In the early 1990s, the World Bank predicted that in the early days of the new millennium, China would overtake the US as the largest economy in the world. In November 2006, as reported in the Wall Street Journal, former World Bank Chief James Wolfensohn warned Western countries of an economic future and altered balance of power dominated by China and India. Based on projections by investment bank Goldman Sachs, Wolfensohn predicted that within 25 years the combined GDP of China and India would exceed that of the G7 nations. China, by 2030 to 2040, would become the world’s largest economy. By 2050, “China’s current $2 tn GDP is set to balloon to $48.6 tn, while that of India, whose economy weighs in at under a trillion dollars, would hit $27 tn.” He also highlighted the recent and substantial investments of both China and India in Africa, as examples of how these two emerging giants are exercising their increasing global influence (M. Ulric Killion, “Regional Economic Integration: The Chinese Way,” The Analyst-Finance Magazine: Global Economy Special Issue, August 2008).

Second, the article and comments seem to ignore the reality that there are pristine models of neither capitalism nor socialism. All of which, in the real world, presents questions of how socialist “we” are, how capitalist “they” are, and vice versa. In this respect, there is also a problematic denial of the genuine possibility of what hails as a Beijing model, Beijing consensus, and even arguably the potential for China and its economic growth model actually presenting a possible evolution in the capitalist model (M. Ulric Killion, Post-global financial crisis: The measure of the “Beijing consensus” as a variety of capitalisms, MPRA Paper No. 26382, November 2010, discussing the varieties of capitalism theory in the context of the Chinese economy). In other words, China presents itself as a socialist-political polity pursuing capitalist-economic policies.

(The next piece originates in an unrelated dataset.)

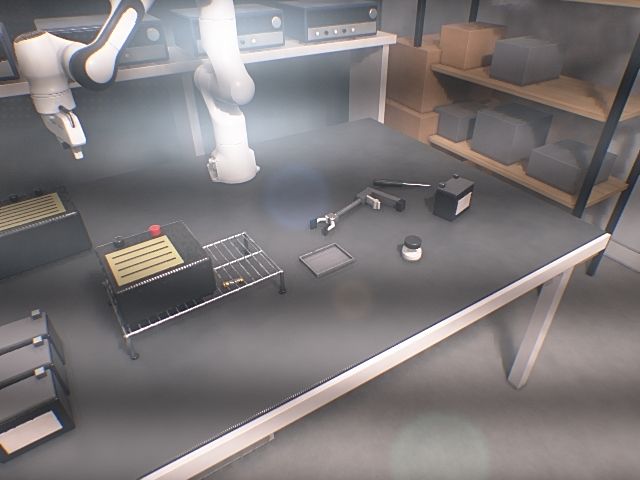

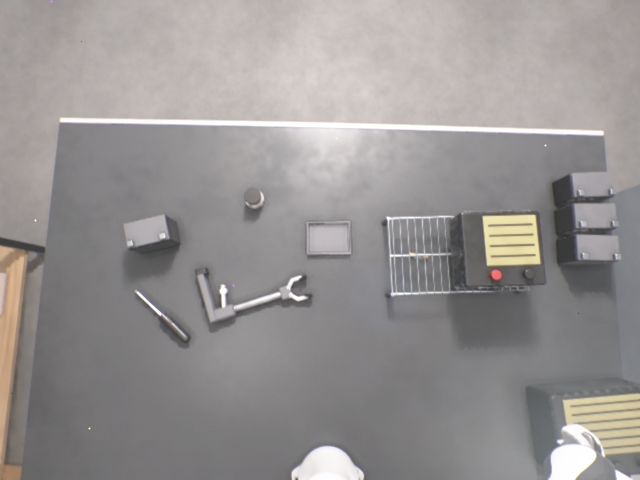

Third, the article and comments also arguably fail to recognize that China’s economic growth model, though many Western experts will disagree, stems from an inherent inevitability rather than choice in how best to modernize. This is because, “The initial choice of an open export-oriented strategy as the breakthrough point for reform had an inherent inevitability,” rather than being a blind imitation of other East Asian economies, and presumably other non-Asian economies (C. Pei and L. Peng, “Reform and opening up in the area of circulation: a retrospect,” Zhongguo Shehui Kexue [Soc. Sci. China], Vol. XXX, No. 1 (February 2009), 36-53).

Notwithstanding their detailed presentation regarding this inherent inevitability, Pei and Pang generally characterized both exported-oriented production and international capital investment as critical choices of China’s open strategy. Although China’s factor endowment advantage of labor (i.e., lower wages than neighboring economies) provided an incentive for international investors, the arrangements made in the course of trade system restructuring came to coincide with the investment strategies of international capital; thus, eventually presenting for China the historical opportunity of international capital’s industrial transformation (Pei and Pang, 2009).

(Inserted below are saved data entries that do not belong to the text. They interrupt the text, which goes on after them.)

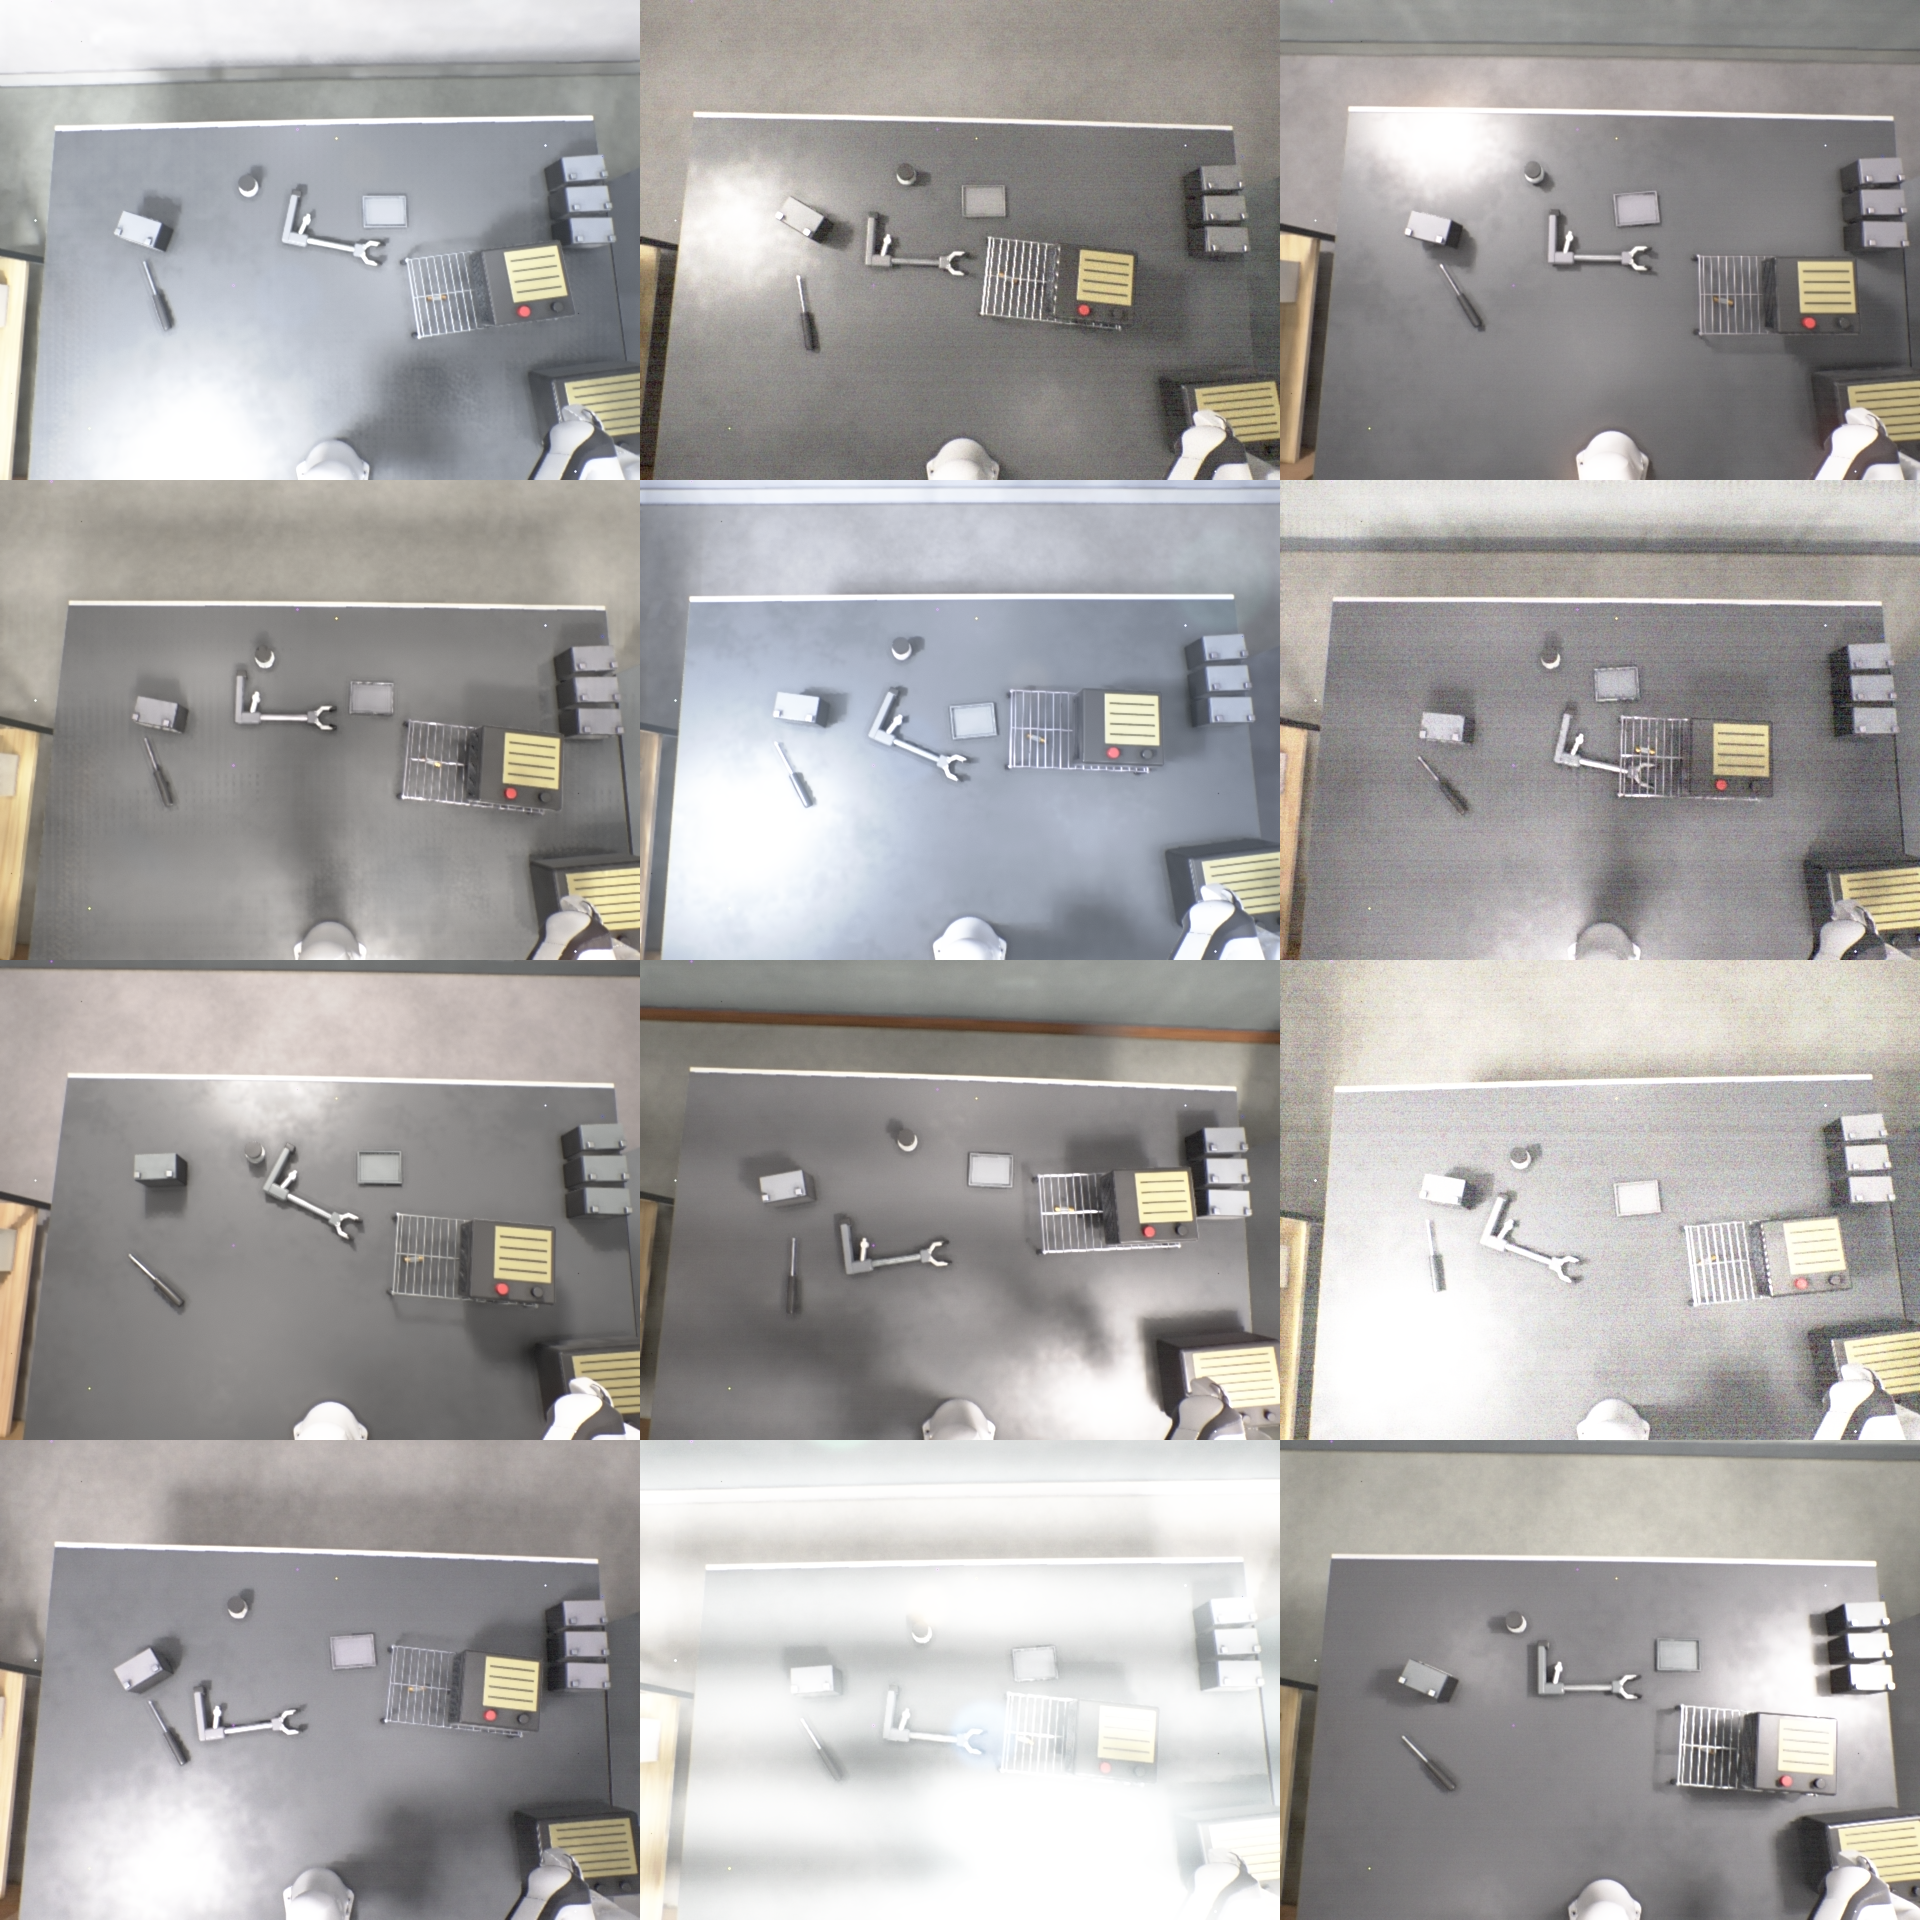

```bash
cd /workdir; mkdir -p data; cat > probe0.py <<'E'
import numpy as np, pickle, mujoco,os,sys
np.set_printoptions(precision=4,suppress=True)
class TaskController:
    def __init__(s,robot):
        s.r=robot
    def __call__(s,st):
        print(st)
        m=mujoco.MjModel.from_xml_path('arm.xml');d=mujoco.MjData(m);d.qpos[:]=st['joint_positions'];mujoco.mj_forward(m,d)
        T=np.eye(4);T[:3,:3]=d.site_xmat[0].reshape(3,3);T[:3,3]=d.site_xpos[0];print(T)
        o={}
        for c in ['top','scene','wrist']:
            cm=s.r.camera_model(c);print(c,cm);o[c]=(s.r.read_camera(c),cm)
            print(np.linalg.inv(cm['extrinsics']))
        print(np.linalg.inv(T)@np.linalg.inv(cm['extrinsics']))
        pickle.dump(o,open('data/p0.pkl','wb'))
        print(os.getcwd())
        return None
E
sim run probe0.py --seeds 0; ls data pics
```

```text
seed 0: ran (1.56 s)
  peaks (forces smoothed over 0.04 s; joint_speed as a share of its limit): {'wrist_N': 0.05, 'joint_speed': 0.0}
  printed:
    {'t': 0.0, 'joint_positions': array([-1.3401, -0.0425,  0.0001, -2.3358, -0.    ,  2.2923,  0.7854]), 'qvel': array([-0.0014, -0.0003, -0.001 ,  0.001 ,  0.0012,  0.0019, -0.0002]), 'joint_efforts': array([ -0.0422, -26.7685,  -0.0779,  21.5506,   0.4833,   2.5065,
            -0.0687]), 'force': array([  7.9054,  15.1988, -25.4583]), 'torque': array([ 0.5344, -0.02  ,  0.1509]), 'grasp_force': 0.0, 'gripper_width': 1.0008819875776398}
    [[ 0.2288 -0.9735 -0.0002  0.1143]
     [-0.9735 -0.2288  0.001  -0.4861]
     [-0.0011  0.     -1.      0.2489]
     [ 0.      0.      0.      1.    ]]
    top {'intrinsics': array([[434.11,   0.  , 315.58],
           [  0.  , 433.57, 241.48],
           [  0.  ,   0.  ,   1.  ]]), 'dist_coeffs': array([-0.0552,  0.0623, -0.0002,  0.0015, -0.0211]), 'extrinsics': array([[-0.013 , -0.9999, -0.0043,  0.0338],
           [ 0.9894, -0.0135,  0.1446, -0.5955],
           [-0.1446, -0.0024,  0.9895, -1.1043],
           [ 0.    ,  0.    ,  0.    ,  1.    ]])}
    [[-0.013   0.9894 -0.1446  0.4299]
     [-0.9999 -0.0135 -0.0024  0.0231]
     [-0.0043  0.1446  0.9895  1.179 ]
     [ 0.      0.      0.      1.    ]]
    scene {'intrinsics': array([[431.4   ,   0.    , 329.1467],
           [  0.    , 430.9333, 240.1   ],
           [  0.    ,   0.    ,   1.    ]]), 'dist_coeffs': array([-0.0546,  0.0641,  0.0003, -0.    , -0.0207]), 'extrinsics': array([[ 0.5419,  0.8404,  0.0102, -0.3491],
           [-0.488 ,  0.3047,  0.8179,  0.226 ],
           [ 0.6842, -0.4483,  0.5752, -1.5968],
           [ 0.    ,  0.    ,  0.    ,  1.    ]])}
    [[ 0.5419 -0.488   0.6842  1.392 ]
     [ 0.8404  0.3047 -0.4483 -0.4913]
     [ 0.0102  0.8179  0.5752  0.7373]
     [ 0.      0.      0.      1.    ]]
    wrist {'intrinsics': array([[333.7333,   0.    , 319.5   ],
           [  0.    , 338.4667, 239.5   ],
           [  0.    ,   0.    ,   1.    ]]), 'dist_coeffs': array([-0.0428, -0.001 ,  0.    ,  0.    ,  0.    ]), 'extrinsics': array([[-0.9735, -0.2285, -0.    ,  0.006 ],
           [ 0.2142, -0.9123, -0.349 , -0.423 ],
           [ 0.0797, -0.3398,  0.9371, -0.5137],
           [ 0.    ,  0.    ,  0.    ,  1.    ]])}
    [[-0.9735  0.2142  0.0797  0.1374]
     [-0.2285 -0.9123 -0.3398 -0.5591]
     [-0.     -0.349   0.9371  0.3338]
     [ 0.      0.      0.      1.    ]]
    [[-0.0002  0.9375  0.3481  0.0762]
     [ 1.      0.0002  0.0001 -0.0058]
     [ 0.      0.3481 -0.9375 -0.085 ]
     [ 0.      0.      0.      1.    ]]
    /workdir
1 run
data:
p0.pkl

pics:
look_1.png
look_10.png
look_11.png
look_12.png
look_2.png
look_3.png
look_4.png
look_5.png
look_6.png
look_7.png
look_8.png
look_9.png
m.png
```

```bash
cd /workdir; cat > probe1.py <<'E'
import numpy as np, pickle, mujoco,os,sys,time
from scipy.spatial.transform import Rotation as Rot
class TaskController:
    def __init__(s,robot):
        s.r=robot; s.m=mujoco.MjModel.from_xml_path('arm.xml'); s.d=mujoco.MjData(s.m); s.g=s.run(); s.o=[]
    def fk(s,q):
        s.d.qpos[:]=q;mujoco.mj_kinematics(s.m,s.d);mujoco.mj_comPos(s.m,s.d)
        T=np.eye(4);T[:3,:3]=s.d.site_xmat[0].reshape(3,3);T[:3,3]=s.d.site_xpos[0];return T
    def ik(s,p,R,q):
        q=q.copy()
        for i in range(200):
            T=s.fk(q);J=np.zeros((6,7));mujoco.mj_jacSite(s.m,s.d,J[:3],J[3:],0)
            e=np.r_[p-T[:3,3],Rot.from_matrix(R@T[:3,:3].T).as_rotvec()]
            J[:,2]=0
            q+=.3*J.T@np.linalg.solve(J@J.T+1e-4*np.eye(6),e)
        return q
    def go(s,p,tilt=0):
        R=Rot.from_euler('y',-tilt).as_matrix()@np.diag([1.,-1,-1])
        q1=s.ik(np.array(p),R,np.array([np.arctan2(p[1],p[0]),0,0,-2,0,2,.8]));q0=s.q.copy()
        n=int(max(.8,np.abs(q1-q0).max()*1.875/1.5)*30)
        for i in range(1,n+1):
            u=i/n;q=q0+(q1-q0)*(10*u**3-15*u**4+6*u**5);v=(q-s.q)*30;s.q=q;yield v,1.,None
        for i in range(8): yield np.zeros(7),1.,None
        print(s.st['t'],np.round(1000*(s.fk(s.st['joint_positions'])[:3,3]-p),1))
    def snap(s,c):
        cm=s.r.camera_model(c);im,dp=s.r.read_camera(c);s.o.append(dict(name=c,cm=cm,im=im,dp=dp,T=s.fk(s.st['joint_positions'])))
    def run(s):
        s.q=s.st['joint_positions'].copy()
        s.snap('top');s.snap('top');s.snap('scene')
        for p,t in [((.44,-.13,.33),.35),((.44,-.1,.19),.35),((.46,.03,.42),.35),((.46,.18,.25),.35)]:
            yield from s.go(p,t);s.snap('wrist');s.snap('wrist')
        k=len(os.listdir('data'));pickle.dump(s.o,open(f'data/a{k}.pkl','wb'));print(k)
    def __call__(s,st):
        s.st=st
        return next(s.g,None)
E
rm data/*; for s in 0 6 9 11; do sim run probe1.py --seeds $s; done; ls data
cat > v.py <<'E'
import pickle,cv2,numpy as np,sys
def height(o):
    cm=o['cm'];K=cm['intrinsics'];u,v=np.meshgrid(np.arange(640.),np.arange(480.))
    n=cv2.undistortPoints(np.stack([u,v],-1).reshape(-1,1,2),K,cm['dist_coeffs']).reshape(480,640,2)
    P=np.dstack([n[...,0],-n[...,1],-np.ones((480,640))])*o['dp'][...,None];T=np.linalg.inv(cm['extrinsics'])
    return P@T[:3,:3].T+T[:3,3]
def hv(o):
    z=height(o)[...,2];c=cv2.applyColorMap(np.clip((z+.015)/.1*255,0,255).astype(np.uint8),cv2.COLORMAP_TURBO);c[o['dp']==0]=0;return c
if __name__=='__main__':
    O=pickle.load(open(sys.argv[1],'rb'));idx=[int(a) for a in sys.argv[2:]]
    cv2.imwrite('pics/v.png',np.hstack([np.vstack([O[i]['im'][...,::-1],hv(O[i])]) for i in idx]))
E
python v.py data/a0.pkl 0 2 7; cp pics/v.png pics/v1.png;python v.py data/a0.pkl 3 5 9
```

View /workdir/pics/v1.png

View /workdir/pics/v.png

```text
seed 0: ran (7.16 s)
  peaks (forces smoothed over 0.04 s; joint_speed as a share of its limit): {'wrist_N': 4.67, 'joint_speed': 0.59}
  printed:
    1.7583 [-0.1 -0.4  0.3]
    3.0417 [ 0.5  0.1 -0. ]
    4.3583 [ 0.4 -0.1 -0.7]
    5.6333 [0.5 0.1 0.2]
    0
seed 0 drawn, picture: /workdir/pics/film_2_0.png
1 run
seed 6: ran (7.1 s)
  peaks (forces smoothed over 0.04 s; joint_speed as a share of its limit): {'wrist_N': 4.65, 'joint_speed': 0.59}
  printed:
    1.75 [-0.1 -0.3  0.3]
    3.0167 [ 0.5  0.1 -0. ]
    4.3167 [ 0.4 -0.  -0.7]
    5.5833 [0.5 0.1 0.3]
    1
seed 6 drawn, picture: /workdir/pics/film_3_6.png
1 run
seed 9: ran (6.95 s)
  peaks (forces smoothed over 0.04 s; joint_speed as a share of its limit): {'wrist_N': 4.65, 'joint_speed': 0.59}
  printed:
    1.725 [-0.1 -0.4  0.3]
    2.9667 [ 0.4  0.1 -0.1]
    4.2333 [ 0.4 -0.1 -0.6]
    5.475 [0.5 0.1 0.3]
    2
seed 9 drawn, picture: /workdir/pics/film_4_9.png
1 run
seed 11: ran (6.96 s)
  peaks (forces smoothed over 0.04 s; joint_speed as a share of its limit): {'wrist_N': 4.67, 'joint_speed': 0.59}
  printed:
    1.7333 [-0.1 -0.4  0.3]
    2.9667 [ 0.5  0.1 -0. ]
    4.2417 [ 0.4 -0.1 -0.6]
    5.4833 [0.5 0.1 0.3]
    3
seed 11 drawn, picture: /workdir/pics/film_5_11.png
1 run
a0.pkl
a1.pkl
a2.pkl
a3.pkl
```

Fourth and finally, there is the debt crisis of developed countries, which, as empirical studies suggest, will impact on the gross domestic product (GDP) of these countries. This also challenges the notion of what the article characterizes as China’s “catch up growth.” As Davide Furceri and Aleksandra Zdzienicka recently concluded, “Debt crises produce significant and long-lasting output losses, reducing output by about 10 percent after eight years. The results also suggest that debt crises tend to be more detrimental than banking and currency crises” (Davide Furceri and Aleksandra Zdzienicka, “How Costly Are Debt Crises?”, IMF Working Paper, No. 11/280, December 1, 2011).

For all of these reasons, in the end, one suspects that China will sustain its economic growth, while developed countries continue to struggle with debt crises and the aftermath of debt crises.